Un aller simple pour échapper à la crise du Liban

Lorsque les protestations ont éclaté le 17 octobre au Liban, Youmma Hamooud est descendue dans la rue avec enthousiasme. Cinq mois plus tard, elle a perdu espoir et ne cherche qu'un aller simple pour échapper d'un pays qui s'enfonce dans l'une des pires crises économiques de son histoire.
« Notre génération a perdu la dernière bataille », dit-il à Efe Hammoud, 22 ans, qui ne peut cacher "les grands espoirs" qu'il avait pour l'avenir de son pays lorsque des milliers de personnes sont descendues dans la rue pour demander un changement du régime politique du pays ont disparu.
« Je pensais que je ne voulais pas partir, mais maintenant je suis obligé de trouver un avenir meilleur », ajoute ce jeune diplômé en gestion de la conservation des ressources naturelles à Beyrouth.
Le cas de Hammoud n'est pas le seul. Selon les données de la société de conseil régionale Information International, en 2019, le nombre de départs permanents de Libanais a doublé par rapport à 2018.
Le Premier ministre libanais Hasan Diab a admis le 7 que le Liban « s'enfonce » dans la pire crise depuis la fin de la guerre civile qui a ravagé le pays en 1990. Le 17 octobre, les Libanais sont descendus dans la rue, lassés de la corruption de la classe dirigeante et d'une situation qui en a fait l'un des pays les plus endettés du monde. Le Liban a une dette publique, selon Diab, qui dépasse 90 milliards de dollars, soit 170 % du PIB.
Le gouvernement a annoncé le week-end dernier que, pour la première fois de son histoire, il entrait en cessation de paiements de la dette extérieure car il n'a pas pu honorer une échéance d'euro-obligations de 1,2 milliard de dollars le 9 mars.
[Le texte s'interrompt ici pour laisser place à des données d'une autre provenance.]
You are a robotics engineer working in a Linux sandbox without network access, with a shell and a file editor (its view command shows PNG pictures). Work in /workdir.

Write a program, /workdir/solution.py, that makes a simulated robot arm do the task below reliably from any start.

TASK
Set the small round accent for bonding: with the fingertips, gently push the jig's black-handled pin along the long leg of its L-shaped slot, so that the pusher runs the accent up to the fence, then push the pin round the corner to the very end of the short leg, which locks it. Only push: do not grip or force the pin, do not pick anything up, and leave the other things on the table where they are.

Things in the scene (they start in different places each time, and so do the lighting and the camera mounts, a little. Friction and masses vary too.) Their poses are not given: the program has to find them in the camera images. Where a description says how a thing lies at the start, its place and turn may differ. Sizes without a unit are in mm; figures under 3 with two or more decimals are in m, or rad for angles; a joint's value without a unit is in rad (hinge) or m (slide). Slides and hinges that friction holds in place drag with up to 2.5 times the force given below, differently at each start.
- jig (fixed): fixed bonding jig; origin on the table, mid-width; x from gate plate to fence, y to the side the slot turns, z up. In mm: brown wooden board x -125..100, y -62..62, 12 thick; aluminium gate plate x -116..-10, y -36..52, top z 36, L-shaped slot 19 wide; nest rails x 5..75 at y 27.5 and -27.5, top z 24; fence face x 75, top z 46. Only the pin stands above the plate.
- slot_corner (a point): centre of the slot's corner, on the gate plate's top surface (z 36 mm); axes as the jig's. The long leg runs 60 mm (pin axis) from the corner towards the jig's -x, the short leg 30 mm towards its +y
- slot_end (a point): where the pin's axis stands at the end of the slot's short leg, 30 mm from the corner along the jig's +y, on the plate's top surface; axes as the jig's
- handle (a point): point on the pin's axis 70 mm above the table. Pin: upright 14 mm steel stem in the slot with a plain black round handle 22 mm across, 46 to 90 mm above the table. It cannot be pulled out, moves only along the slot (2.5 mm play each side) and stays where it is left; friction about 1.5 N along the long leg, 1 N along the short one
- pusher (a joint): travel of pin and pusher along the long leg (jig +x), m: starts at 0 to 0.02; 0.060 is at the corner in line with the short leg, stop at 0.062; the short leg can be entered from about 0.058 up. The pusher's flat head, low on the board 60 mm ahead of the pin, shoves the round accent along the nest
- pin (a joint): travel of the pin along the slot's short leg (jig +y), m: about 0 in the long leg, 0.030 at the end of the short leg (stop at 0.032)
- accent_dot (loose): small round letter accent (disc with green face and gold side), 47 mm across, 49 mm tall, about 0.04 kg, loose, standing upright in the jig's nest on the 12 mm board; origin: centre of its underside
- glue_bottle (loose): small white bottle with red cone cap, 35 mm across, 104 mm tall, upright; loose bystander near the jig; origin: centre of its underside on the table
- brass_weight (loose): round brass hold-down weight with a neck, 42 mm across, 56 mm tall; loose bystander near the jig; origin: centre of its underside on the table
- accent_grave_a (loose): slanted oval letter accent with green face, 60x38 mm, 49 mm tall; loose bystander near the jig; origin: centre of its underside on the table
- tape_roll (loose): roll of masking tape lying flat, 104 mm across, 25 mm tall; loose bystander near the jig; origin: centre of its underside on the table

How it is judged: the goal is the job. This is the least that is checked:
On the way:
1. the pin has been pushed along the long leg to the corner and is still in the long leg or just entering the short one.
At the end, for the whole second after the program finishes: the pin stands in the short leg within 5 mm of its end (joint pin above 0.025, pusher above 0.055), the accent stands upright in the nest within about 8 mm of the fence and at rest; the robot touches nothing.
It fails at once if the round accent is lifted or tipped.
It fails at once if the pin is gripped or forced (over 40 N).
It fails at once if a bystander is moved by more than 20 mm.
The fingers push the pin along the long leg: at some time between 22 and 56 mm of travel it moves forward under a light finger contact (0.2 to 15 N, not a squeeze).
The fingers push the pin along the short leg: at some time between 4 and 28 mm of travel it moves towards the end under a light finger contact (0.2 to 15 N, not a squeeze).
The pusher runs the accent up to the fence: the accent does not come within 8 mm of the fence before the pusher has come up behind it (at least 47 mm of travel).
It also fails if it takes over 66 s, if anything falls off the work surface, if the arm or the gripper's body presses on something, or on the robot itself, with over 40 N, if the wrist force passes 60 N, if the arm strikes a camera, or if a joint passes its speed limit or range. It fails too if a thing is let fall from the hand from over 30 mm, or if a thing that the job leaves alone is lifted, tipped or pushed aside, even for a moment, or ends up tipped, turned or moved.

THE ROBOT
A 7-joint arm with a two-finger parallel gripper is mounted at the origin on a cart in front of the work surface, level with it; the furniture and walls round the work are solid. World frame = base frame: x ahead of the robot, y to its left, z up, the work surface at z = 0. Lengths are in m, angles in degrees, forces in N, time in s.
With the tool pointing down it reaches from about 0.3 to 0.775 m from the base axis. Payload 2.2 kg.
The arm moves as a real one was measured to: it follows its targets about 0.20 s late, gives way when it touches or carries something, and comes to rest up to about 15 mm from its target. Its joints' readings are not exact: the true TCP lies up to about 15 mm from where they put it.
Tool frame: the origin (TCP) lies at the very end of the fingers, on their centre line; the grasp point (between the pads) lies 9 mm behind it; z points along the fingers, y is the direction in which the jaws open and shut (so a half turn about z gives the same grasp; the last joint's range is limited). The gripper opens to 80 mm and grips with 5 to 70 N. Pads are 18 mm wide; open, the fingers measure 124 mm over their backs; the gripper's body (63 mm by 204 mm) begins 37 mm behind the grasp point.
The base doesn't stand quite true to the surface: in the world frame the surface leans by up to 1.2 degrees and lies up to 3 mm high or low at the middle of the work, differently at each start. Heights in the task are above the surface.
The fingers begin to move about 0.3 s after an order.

M. Diab a révélé, dans un discours sévère à la nation, que 40 % de la population « sera bientôt en dessous du seuil de pauvreté » et que le pays a besoin de cet argent pour couvrir les besoins de base de ses citoyens.
Selon les chiffres fournis à EFE par le cabinet de conseil Information International, le nombre de Libanais ayant émigré au cours des trois derniers mois de 2019, lorsque les manifestations ont commencé, a atteint 19 263 Libanais, contre 14 129 Libanais pour la même période en 2018.
En outre, le cabinet souligne qu'en tout 2019, 66 806 Libanais ont acheté un aller simple pour ne pas revenir, contre 33 841 l'année précédente, ce qui représente une augmentation de 97,5% dans un pays de 6 millions d'habitants.
Guita G. Hourani, directrice du Centre de recherche libanais pour les études sur la migration et la diaspora, a déclaré à Efe que pour « la migration à long terme, la plupart des Libanais choisissent les États-Unis, le Canada, la France, la Suède, l'Allemagne, l'Arménie et l'Australie, entre autres ».
Bien que ceux qui cherchent du travail « optent désormais pour les opportunités offertes en Asie et en Europe de l'Est, qui sont considérées comme de nouvelles destinations pour la migration libanaise ».

Araz Topalian assure à Efe qu'il fait de son mieux pour partir, mais partir n'est pas facile non plus.
« J'ai parlé à un avocat spécialisé dans les questions d'immigration au sujet de mon départ pour le Canada et il m'a demandé 7 000 dollars rien que pour ses honoraires. (...) C'est trop cher, alors j'ai décidé de faire le processus moi-même », explique ce jeune homme, titulaire d'un diplôme de troisième cycle en architecture.
« Si jamais je pars, je ne reviendrai jamais et je ne blâme pas le gouvernement, je blâme toute la nation », dit-il.
Garabed Khachadour est un développeur de jeux vidéo et s'est récemment installé en Arménie, laissant derrière lui un pays incapable de garantir un approvisionnement en électricité 24 heures sur 24 à sa population et où les banques n'autorisent pas les retraits de plus de 200 ou 300 dollars, selon la banque, toutes les deux semaines en raison du manque de liquidités dans la monnaie verte.
« Ce que j'ai trouvé en Arménie, je ne l'ai jamais eu au Liban : la liberté financière de choisir comment transférer mon argent et l'utiliser, plus l'accessibilité à Internet, un outil très important dans mon travail », explique le Libanais de 25 ans. Rouba F. Zebian, 35 ans, qui s'est installé à Djibouti après s'être marié, a également décidé de partir, espérant fonder une famille, raconte-t-il à Efe. « Nous avons protesté contre les politiciens, mais nous avons finalement décidé de partir, nous n'avions rien à perdre », dit-il.